After a month in White Salmon I headed up to Canada feeling much more confident with my boat choice.  I went about a week after leaving the States before I got back in the water and when I did I started struggling with the boat again.  I reminded myself of my struggles and success before with this boat and decided instead of getting frustrated again I would try to focus on making all the eddy turns and ferries I could to dial my technique in the Gangsta back in.  The Gangsta makes easy smooth eddy turns I found but I struggled sometimes maintaining my ferry angle.  On several occasions I found that I just couldn’t keep the boat facing upstream as I left the eddy.  That being said, that quickly became my only complaint about the boat.  As I modified my technique for the bigger and faster boat I started to appreciate how easy it is to go fast in it and to boof it.  Also I found that it punches through holes even better than the Tuna 1 did.  The extra volume and speed make it feel like driving a tank into a hole even if your off line or off balance coming into the feature.

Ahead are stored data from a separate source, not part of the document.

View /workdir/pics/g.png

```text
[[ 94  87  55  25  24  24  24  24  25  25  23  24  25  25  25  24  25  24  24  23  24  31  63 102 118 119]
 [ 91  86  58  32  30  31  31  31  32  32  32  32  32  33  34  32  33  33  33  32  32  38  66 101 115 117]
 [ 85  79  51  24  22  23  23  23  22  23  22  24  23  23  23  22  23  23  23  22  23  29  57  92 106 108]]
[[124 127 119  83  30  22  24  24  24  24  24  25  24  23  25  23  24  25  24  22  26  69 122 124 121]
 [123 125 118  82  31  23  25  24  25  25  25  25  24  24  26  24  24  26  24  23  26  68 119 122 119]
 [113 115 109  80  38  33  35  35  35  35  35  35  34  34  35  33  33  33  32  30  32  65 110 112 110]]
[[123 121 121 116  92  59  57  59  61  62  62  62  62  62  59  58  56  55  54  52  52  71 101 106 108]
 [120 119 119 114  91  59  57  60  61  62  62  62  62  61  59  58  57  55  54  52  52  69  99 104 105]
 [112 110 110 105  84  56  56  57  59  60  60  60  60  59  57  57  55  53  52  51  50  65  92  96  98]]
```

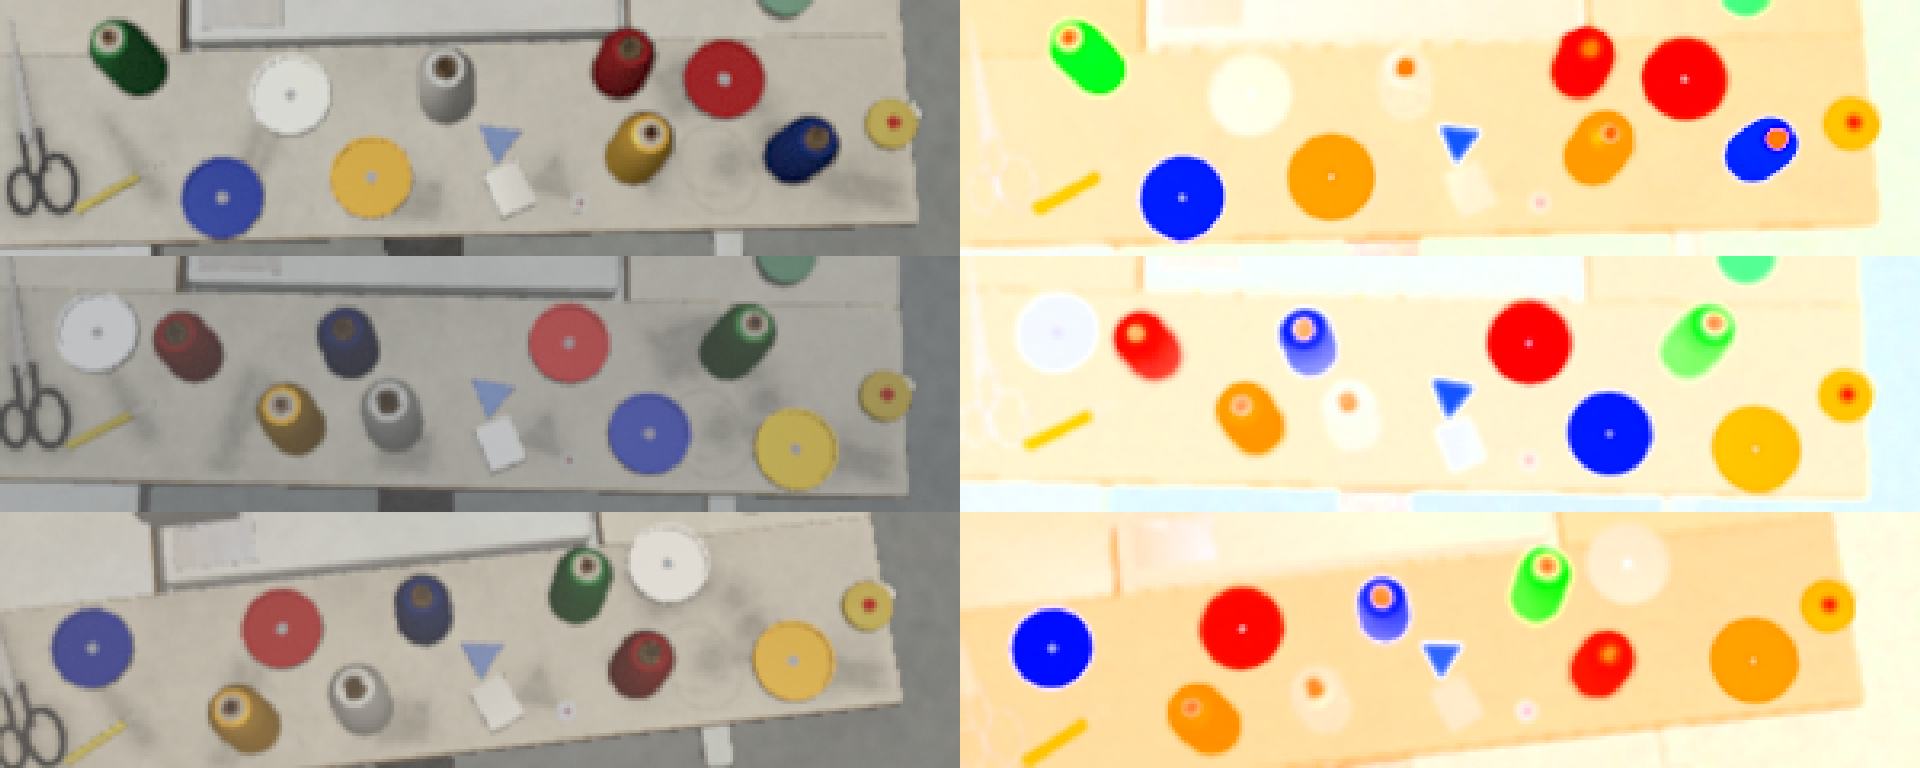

After several more months of paddling a multitude of rivers in this boat I’m quite confident and happy with my choice to buy one.  I’ve tried paddling some of the competitors boats as well and am always reminded of how easy it is to paddle a Waka boat.  I think this boat does exactly what it was designed to do and it does it exceptionally.  This boat is a racing boat first and forth most.  If your looking for a shit runner primarily and aren’t worried about dropping those two or three seconds off your race times the Tuna 2 is probably going to be a better bet for you.  That being said the Gangsta is a very versatile boat.  It can stick buttery lines in class V and make up for mistakes.  On top of all that it still takes super soft hits off waterfalls too, surprising because its over ninety gallons!

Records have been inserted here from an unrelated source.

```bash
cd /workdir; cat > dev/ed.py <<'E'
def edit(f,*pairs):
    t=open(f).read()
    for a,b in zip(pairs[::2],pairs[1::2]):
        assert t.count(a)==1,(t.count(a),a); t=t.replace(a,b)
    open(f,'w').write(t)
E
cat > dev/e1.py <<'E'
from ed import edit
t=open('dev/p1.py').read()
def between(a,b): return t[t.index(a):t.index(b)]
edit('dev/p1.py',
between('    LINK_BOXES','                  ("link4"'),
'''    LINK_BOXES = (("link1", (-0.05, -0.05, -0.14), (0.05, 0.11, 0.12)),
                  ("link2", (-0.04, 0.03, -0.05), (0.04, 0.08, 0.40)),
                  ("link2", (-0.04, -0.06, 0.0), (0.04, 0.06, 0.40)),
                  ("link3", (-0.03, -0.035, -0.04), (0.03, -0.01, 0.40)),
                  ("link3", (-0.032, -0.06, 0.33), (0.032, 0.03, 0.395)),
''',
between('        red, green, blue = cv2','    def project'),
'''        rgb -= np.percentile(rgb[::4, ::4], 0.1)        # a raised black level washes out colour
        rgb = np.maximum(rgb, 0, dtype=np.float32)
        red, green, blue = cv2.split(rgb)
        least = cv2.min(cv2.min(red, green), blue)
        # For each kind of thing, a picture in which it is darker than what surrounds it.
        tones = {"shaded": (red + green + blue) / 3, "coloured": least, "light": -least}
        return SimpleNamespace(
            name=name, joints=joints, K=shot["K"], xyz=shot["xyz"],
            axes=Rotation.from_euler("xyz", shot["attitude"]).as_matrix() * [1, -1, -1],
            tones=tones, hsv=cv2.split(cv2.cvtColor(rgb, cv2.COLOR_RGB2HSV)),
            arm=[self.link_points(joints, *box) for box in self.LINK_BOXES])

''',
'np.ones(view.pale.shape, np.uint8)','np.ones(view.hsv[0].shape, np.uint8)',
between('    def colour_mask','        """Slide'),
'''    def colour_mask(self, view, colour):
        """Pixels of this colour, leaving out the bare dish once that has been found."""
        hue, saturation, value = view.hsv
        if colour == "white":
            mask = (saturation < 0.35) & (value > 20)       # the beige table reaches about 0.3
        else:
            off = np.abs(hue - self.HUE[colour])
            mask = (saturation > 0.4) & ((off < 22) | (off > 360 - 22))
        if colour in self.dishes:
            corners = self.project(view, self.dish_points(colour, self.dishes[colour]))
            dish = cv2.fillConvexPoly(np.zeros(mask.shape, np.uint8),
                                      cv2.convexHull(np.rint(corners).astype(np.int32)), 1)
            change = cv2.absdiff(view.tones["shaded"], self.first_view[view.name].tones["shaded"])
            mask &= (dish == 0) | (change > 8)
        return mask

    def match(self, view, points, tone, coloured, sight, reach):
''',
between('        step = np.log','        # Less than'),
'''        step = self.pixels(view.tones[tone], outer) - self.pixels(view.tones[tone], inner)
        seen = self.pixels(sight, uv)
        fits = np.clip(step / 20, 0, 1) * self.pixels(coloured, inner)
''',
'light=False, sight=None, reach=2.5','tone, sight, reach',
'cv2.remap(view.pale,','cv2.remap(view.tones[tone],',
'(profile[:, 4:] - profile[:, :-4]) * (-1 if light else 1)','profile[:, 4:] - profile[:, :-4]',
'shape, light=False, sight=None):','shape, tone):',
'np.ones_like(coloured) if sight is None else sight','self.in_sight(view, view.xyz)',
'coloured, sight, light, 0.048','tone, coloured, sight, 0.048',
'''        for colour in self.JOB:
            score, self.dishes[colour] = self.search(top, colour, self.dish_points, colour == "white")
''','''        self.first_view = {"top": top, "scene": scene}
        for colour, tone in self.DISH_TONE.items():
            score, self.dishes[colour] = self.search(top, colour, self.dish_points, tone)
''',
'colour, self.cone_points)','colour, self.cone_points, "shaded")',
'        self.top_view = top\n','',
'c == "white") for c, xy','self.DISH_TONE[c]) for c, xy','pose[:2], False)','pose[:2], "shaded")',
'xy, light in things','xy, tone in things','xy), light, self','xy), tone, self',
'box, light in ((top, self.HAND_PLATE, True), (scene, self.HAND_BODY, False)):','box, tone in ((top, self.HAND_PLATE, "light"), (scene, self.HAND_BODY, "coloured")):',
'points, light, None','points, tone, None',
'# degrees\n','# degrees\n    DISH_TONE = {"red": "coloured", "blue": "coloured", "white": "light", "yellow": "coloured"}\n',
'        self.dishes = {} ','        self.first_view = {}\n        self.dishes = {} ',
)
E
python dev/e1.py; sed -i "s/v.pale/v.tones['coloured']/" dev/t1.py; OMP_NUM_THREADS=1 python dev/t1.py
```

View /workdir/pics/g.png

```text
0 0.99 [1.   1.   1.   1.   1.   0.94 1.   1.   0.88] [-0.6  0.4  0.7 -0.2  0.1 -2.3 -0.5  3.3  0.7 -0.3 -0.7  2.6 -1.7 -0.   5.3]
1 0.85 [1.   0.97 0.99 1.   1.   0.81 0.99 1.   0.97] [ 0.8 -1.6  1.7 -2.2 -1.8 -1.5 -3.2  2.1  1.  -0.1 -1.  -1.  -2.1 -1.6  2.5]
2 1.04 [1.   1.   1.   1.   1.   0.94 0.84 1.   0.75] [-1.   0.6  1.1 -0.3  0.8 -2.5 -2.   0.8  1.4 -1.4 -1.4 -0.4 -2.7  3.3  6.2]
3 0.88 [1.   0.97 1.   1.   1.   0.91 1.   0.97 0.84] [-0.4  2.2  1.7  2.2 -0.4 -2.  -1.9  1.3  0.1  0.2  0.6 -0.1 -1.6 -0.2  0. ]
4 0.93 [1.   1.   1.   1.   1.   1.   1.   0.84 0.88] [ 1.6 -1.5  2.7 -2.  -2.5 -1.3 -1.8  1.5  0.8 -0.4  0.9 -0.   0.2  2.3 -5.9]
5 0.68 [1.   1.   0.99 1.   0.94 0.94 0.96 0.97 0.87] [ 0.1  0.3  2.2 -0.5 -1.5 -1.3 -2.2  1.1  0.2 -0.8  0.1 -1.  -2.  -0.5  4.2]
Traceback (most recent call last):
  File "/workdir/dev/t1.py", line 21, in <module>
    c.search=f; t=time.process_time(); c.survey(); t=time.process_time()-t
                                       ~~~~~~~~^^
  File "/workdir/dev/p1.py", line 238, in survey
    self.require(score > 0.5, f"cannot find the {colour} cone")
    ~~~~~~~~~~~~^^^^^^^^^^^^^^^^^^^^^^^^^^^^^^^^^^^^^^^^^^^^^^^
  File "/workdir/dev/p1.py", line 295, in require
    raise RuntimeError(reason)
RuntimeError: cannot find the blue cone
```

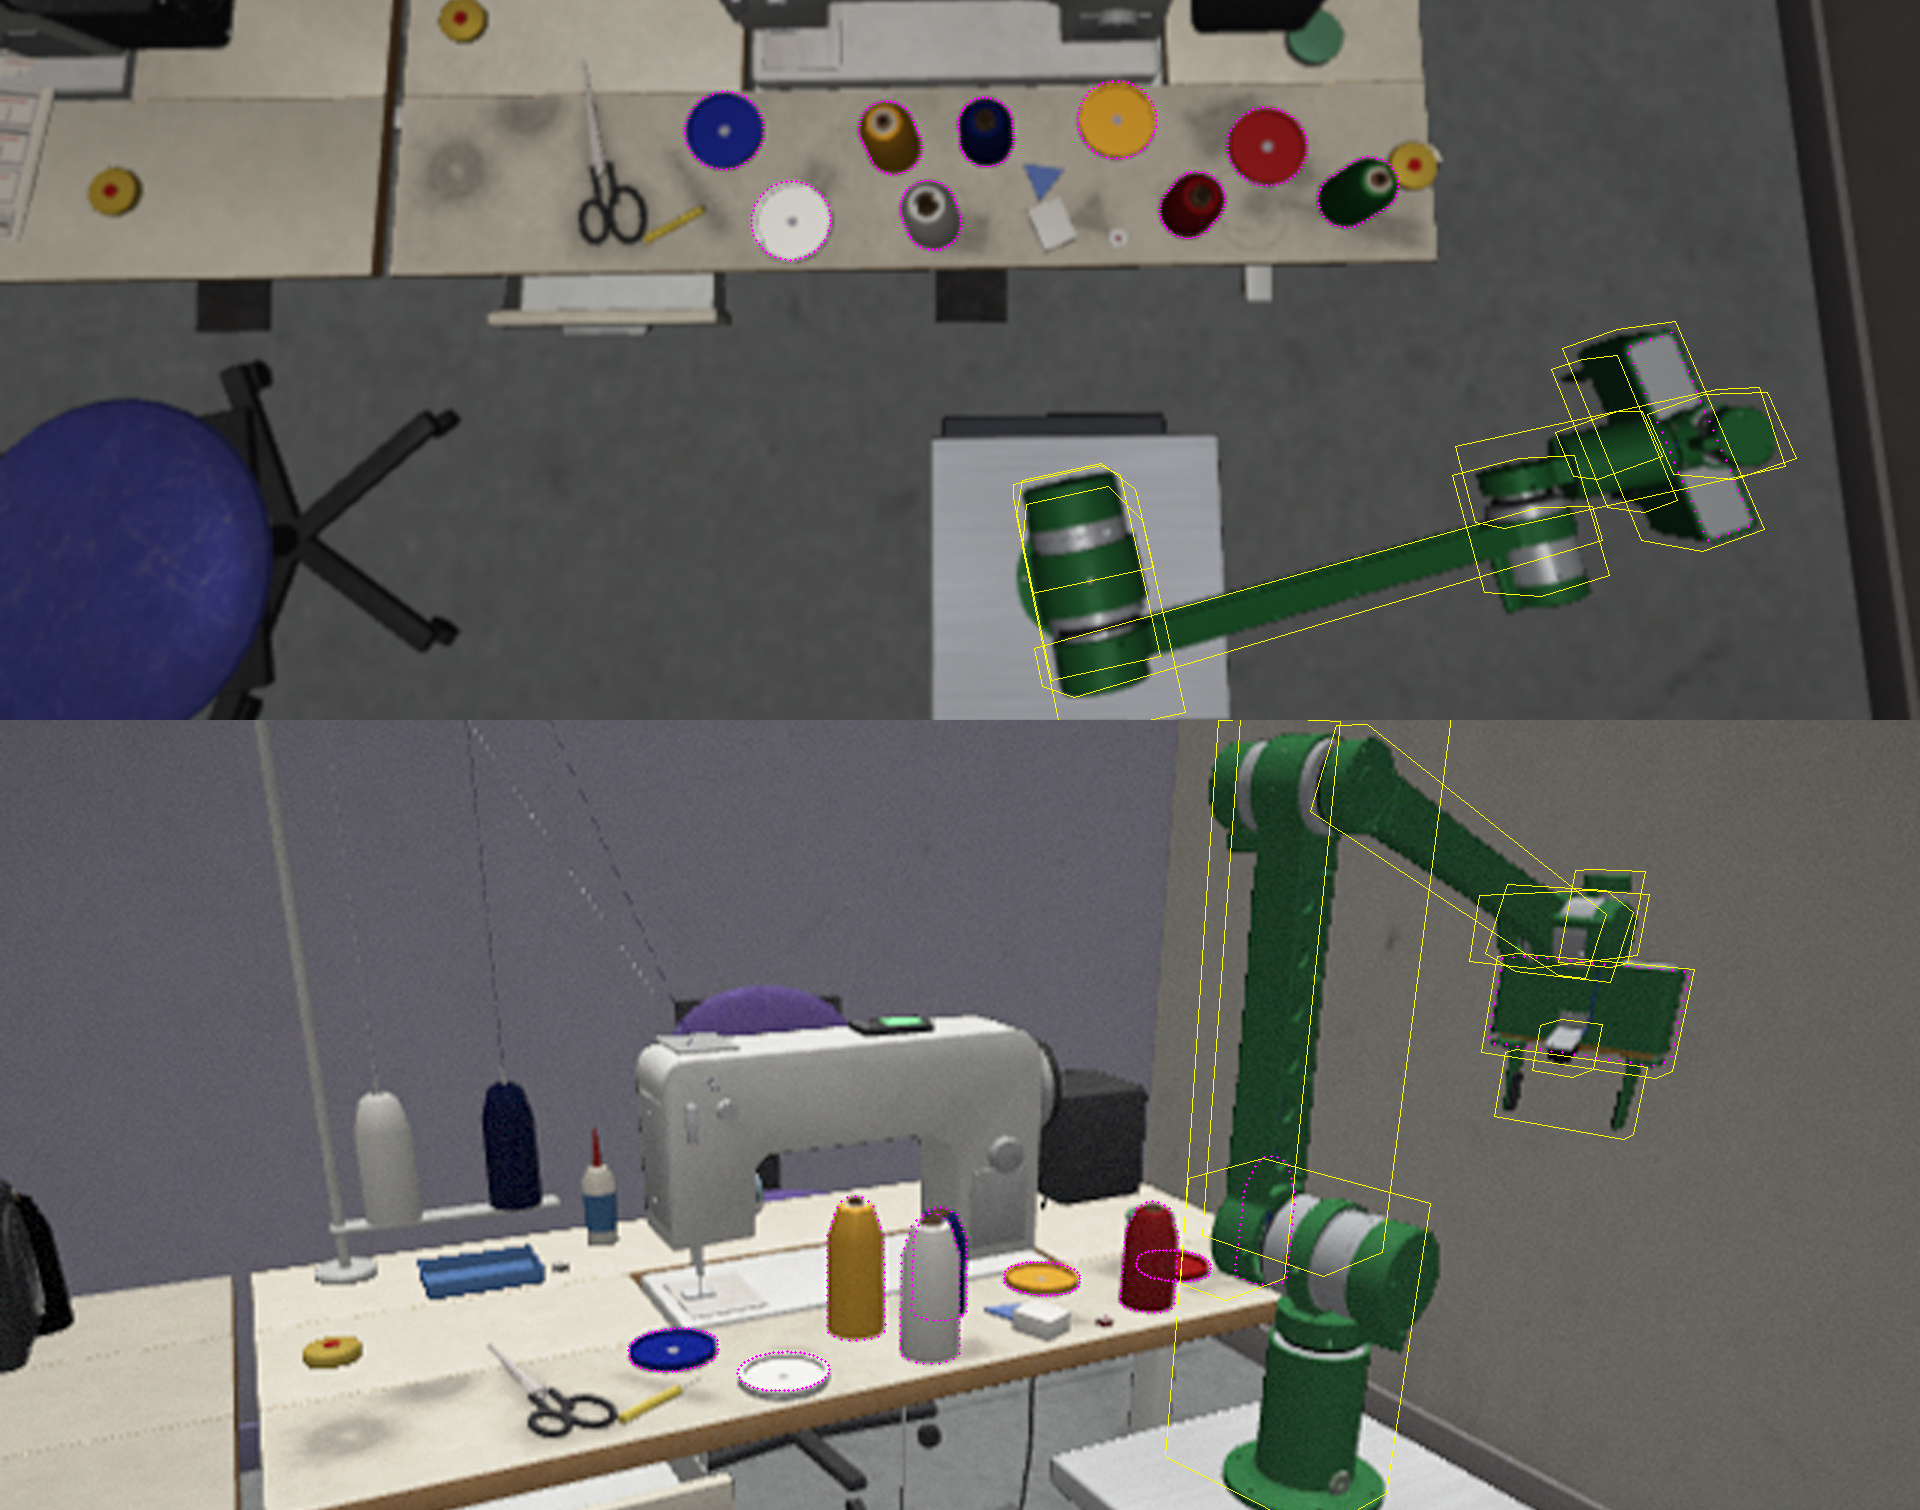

In conclusion I think this is an awesome boat and my top choice out of all the current options available. I had some struggles adjusting to being in a new boat after paddling the Tuna 1 for so long but I grew rather fond of the boat and am now a huge fan.  The only complaints I have with this boat is that it can be hard to hold a ferry angle sometimes when crossing eddy lines and sometimes I have trouble turning around in tight eddies because of the length.  I’m going to continue using this boat for the foreseeable future and recommend it for boaters who like to go fast or are on the larger side.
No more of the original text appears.